It is worth mentioning that there is no computationally feasible way for the reducer to hide the cheats it made. The reason is the construction method we use for the inner nodes (Eq. 11). The existence of \(\Theta \) values of children nodes in constructing each node guarantees that reducer is aware of those values. Therefore, it cannot change them in the future, because it makes the submitted commitment value invalid, and thus, reveals the cheat with an appropriate sample. The only way to cover up the cheats is to make an equal \(\Phi '\) value with different inputs for the faulty node. As this operation means reversing a one-way hash function, it is assumed to be computationally infeasible. \(\square \)

Now, we can define the best place to cheat by semi-honest reducers.

Lemma 2

For a strategic semi-honest reducer, the best places to cheat are in the nodes at level \(H-1\) of the computation trees, where H is the height of the tree.


If a cheating is committed at a node placed closer to the root, the node will be ancestor of more leaves; that means the cheating can be exposed with more samples. Assume that in Fig. 7, marked nodes A and E are the two candidate places for a reducer to cheat. Cheating in node A is revealed using an arbitrary sample among eight nodes (i.e., F to M). However, cheating in node E is revealed only by using N or O as the sample. \(\square \)

Fig. 7
figure 7

Example of different places to cheat in a reduce task

Detection ratio analysis

To reach the overall detection probability equation, first, we need to define some notations described in Table 1. Considering Lemma 2, the worst case scenario in calculating detection ratio is when reducers act as semi-honest strategists.

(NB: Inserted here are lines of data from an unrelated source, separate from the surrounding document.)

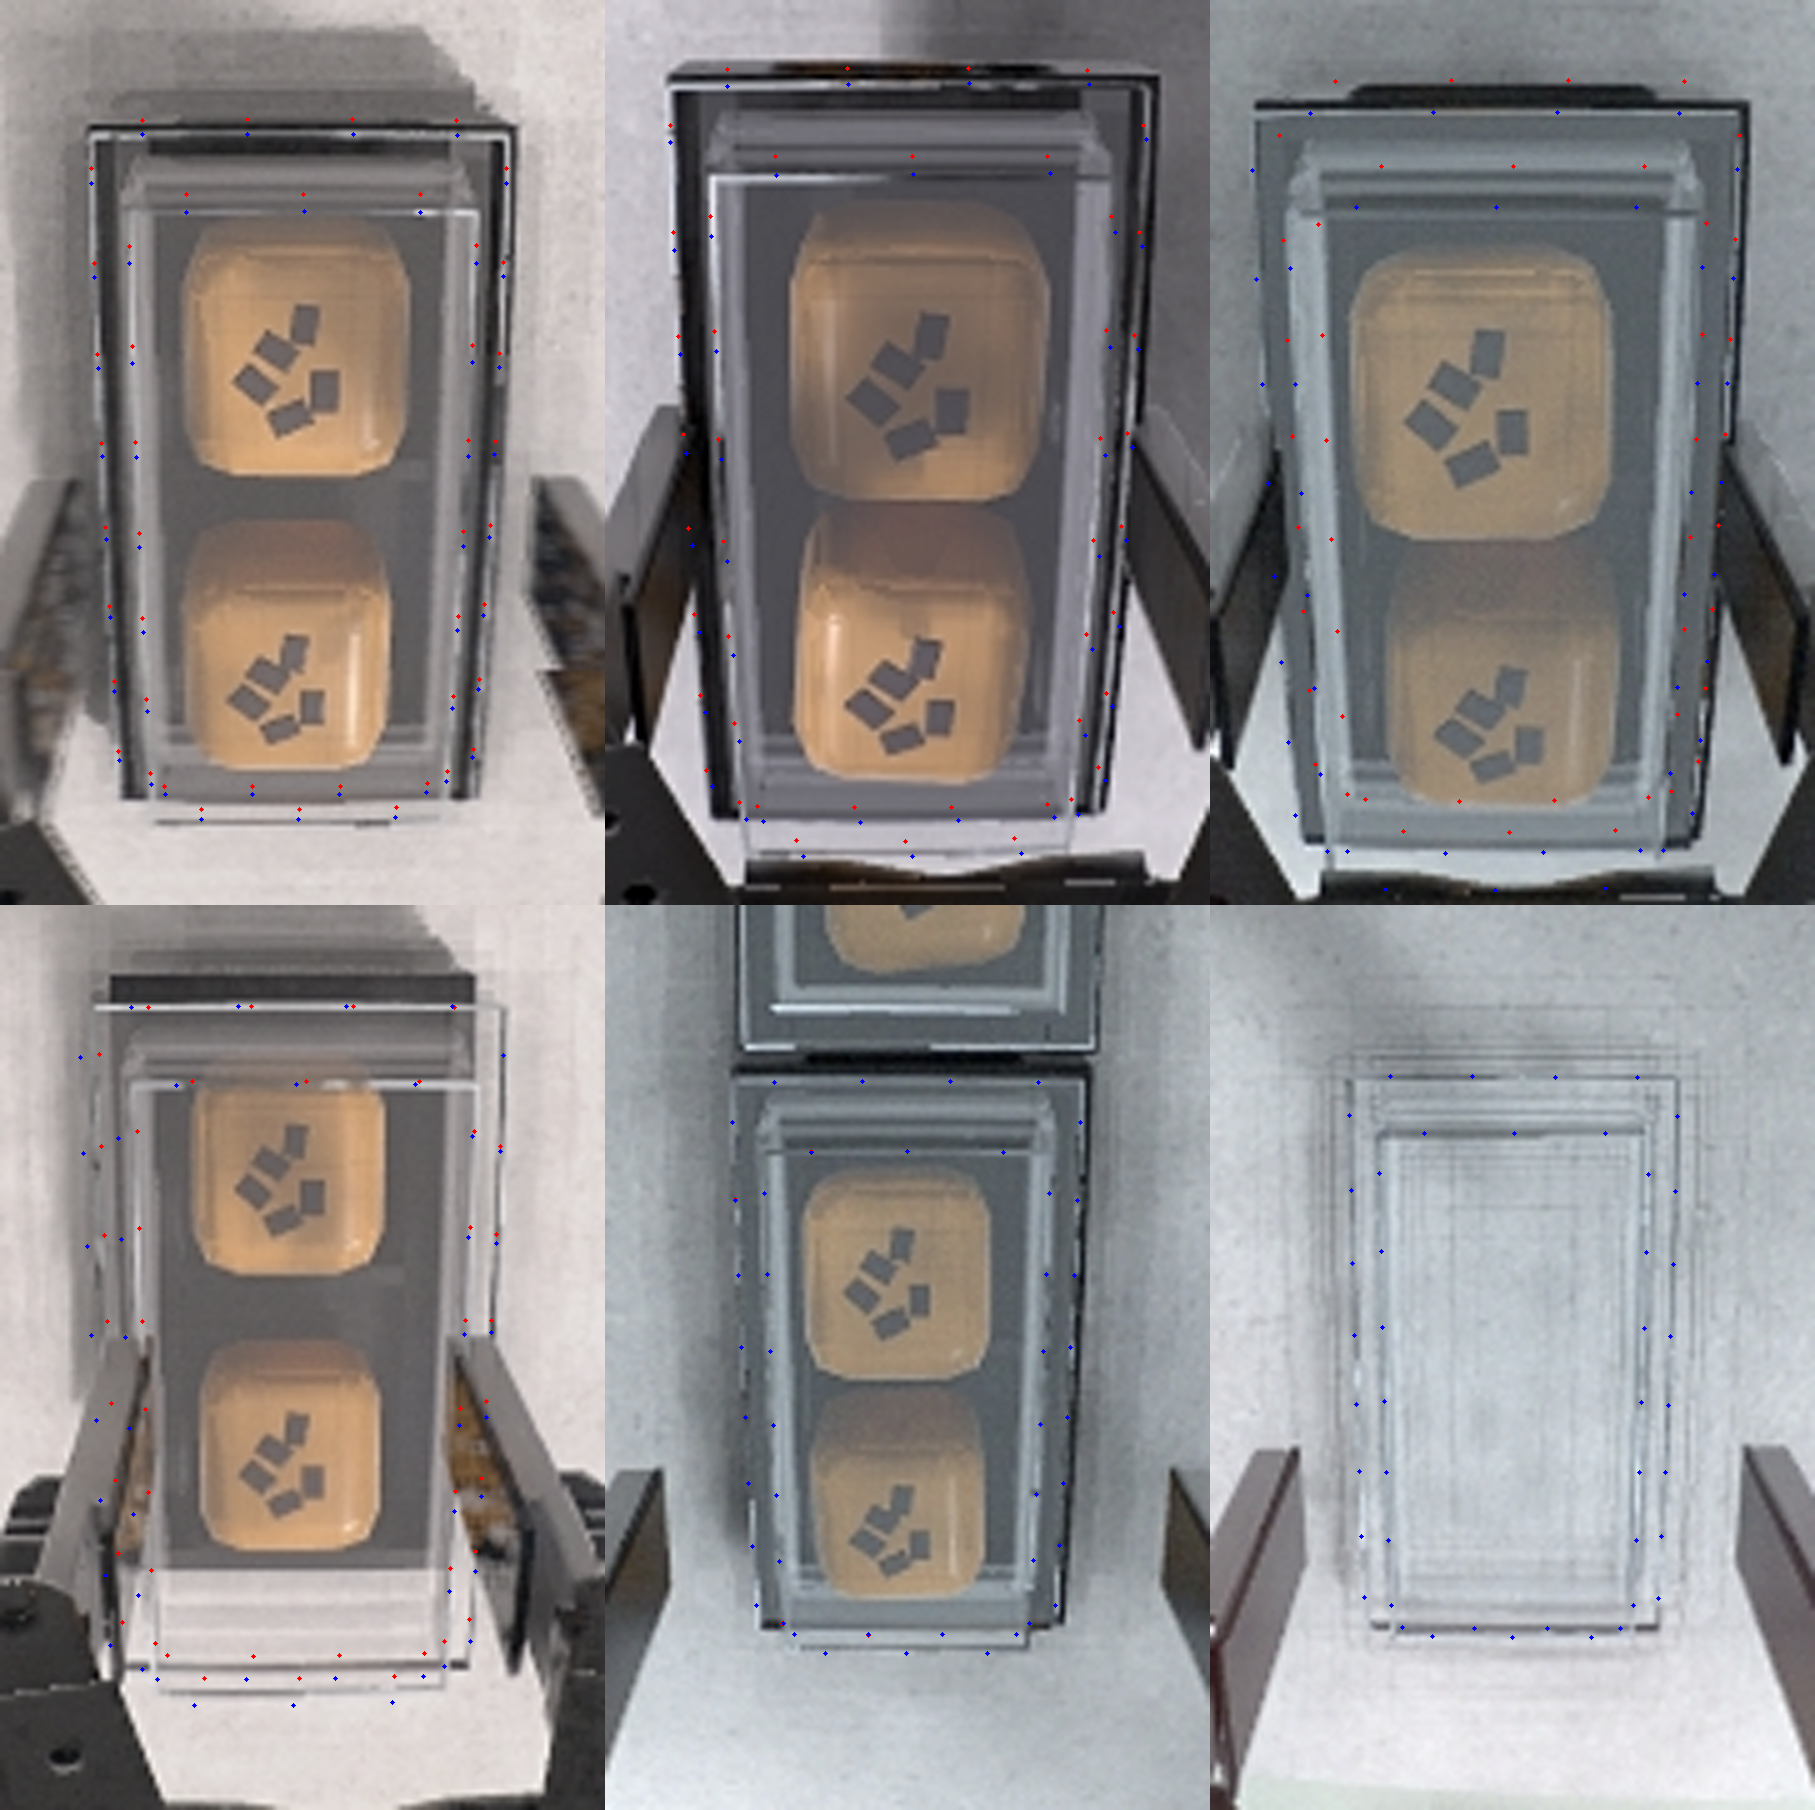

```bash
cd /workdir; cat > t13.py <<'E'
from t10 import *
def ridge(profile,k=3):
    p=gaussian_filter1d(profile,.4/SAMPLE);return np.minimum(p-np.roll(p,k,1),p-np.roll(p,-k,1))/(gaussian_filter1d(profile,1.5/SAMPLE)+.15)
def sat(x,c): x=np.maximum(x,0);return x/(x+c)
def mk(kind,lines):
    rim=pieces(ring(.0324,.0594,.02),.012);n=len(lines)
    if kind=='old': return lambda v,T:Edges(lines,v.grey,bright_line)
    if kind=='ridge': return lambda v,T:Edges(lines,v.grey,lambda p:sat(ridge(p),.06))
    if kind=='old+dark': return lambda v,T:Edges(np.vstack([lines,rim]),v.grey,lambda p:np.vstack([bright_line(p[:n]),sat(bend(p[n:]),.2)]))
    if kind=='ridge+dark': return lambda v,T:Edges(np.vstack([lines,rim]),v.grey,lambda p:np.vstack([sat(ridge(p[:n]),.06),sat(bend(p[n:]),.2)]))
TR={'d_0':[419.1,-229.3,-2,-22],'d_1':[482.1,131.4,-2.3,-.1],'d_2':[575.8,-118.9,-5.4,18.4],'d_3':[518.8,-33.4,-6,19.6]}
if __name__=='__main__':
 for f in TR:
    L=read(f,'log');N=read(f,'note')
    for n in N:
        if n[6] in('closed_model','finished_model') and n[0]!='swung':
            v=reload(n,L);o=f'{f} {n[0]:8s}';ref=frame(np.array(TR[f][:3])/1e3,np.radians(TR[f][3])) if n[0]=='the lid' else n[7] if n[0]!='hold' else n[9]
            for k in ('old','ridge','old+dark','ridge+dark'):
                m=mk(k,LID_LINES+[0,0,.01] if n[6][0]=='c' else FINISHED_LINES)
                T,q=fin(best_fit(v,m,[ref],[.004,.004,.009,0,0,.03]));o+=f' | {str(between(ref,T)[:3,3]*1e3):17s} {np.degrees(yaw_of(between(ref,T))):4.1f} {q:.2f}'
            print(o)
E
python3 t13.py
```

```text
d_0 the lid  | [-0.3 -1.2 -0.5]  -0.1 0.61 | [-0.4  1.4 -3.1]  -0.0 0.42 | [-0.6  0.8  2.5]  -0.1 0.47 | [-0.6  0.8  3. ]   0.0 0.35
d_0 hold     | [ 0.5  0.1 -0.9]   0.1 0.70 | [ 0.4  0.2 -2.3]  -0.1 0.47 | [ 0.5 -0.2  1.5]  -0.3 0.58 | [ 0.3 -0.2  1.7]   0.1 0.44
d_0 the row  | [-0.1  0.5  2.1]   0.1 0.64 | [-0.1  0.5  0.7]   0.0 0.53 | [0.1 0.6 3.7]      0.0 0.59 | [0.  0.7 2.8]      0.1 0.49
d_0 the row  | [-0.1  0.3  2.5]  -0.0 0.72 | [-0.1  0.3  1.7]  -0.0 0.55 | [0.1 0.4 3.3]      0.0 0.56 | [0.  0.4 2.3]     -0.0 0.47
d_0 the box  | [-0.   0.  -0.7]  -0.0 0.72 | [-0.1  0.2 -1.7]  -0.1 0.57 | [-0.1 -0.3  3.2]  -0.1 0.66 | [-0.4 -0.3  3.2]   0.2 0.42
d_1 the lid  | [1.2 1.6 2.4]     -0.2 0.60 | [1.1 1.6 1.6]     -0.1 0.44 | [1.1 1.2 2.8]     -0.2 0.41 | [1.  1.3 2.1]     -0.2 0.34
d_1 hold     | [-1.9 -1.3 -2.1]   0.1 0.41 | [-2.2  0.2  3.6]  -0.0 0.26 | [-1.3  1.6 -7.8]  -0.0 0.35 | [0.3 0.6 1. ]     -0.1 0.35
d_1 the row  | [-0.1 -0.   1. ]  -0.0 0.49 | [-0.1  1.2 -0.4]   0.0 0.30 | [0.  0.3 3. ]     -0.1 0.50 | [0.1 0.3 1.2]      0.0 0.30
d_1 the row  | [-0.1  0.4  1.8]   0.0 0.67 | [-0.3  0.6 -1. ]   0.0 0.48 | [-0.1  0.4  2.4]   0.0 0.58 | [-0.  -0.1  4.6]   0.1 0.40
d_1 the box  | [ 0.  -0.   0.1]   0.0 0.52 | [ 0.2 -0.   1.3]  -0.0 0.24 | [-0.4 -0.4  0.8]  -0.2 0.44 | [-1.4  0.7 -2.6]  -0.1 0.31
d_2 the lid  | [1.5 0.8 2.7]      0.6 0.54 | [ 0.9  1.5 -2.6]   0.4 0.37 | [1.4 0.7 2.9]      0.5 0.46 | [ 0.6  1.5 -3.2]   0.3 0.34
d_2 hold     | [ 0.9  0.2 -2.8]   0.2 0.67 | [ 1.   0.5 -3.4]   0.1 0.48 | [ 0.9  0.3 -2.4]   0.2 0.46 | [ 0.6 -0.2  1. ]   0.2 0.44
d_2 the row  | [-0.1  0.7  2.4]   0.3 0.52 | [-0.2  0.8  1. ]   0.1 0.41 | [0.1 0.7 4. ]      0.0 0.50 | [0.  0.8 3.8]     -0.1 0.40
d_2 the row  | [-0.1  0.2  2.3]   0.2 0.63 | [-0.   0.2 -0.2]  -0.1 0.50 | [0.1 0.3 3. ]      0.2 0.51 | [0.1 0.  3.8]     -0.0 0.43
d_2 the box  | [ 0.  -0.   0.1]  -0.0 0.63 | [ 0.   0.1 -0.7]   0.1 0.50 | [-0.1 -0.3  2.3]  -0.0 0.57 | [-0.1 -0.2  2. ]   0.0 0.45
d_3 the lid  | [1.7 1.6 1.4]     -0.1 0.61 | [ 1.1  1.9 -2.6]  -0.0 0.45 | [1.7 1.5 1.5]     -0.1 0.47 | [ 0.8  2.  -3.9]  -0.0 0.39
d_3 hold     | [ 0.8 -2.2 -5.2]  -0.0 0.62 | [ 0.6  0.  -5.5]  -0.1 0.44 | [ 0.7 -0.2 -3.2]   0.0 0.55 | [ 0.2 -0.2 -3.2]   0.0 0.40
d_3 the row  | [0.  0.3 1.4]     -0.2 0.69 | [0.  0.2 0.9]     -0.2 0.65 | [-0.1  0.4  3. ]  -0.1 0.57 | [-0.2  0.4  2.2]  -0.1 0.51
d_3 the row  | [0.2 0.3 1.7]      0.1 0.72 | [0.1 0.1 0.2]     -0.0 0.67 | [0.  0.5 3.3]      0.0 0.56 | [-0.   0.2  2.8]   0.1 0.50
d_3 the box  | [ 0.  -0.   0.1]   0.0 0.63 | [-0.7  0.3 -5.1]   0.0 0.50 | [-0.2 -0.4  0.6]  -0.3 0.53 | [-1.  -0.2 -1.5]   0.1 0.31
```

Table 1 Notations used in the evaluation and analysis discussions

Theorem 3

(Cheat detection probability). In a MapReduce job with N input records for reducers (mappers’ outputs) and assuming reducers as semi-honest strategists, cheat detection probability D is equal to

$$\begin{aligned} D=1-\left( C\left( 1-S\right) ^2 + \left( 1-C\right) \left( 1-SC\right) ^2\right) ^{N_p} \end{aligned}$$

and the average undetected error number E is

$$\begin{aligned} E =&N_pC(1-S)\left( C\left( 1-S\right) ^2+\left( 1-C\right) \left( 1-SC\right) ^2\right) ^{N_p-1}.\nonumber \\&\left( \left( 1-S\right) \left( 1+2C\right) + 2\left( 1-SC\right) \left( 1-C\right) \left( 1-SC\right) ^2\right) \end{aligned}$$


We name the computation tree nodes at level \(H-1\), as parent nodes, in their computation trees. Meanwhile, each parent node has two leaves, which we call as its child nodes. We look to compute the probability that no cheat is detected during the verification phase, denoted as \(D'\), whether it happened or not. It happens if the following two conditions hold for each parent node:

  1. (a)

    The reducer cheats in a parent node, yet its children are not selected as samples. In this case, the probability is

    $$\begin{aligned} p=C(1-S)^2 \end{aligned}$$
  2. (b)

    The reducer does not cheat in a parent node. However, its child nodes may be faulty since those are mappers’ output and mappers can cheat in their outputs as well. Therefore, the probability is equal to

    $$\begin{aligned} q&=\left( 1-C\right) \sum _{j=0}^2P(j, 2)\\&=\left( 1-C\right) \sum _{j=0}^2\left( {\begin{array}{c}2\\ j\end{array}}\right) \left( C\left( 1-S\right) \right) ^j\left( 1-C\right) ^{2-j}\\&=(1-C)(1 - S.C)^2 \end{aligned}$$

Where P(j, 2) is the number of 2-permutations of j objects. Reminding that \(N_p=N/2\) nodes are placed in \(H-1\) level, we have:

$$\begin{aligned} D'&=\sum _{i=0}^{N_p} P(i,N_p)\\&=\sum _{i=0}^{N_p} \left( {\begin{array}{c}N_p\\ i\end{array}}\right) p^i q^{N_p-i}\\&=\sum _{i=0}^{N_p} \left( {\begin{array}{c}N_p\\ i\end{array}}\right) \left( C\left( 1-S\right) ^2\right) ^i \left( \left( 1-C\right) \left( 1-S.C\right) ^2\right) ^{N_p-i} \end{aligned}$$

Using binomial theorem, we have:

$$\begin{aligned} D' = \left( C\left( 1-S\right) ^2 + \left( 1-C\right) \left( 1-S.C\right) ^2\right) ^{N_p} \end{aligned}$$

Therefore, cheat detection probability D is

$$\begin{aligned} D&=1-D'\\&=1-\left( C\left( 1-S\right) ^2 + \left( 1-C\right) \left( 1-S.C\right) ^2\right) ^{N_p} \end{aligned}$$

Now, we want to find the average number of errors (mathematic expectation) that is not detected in the verification process. To do so, we examine cases that were assumed in the beginning.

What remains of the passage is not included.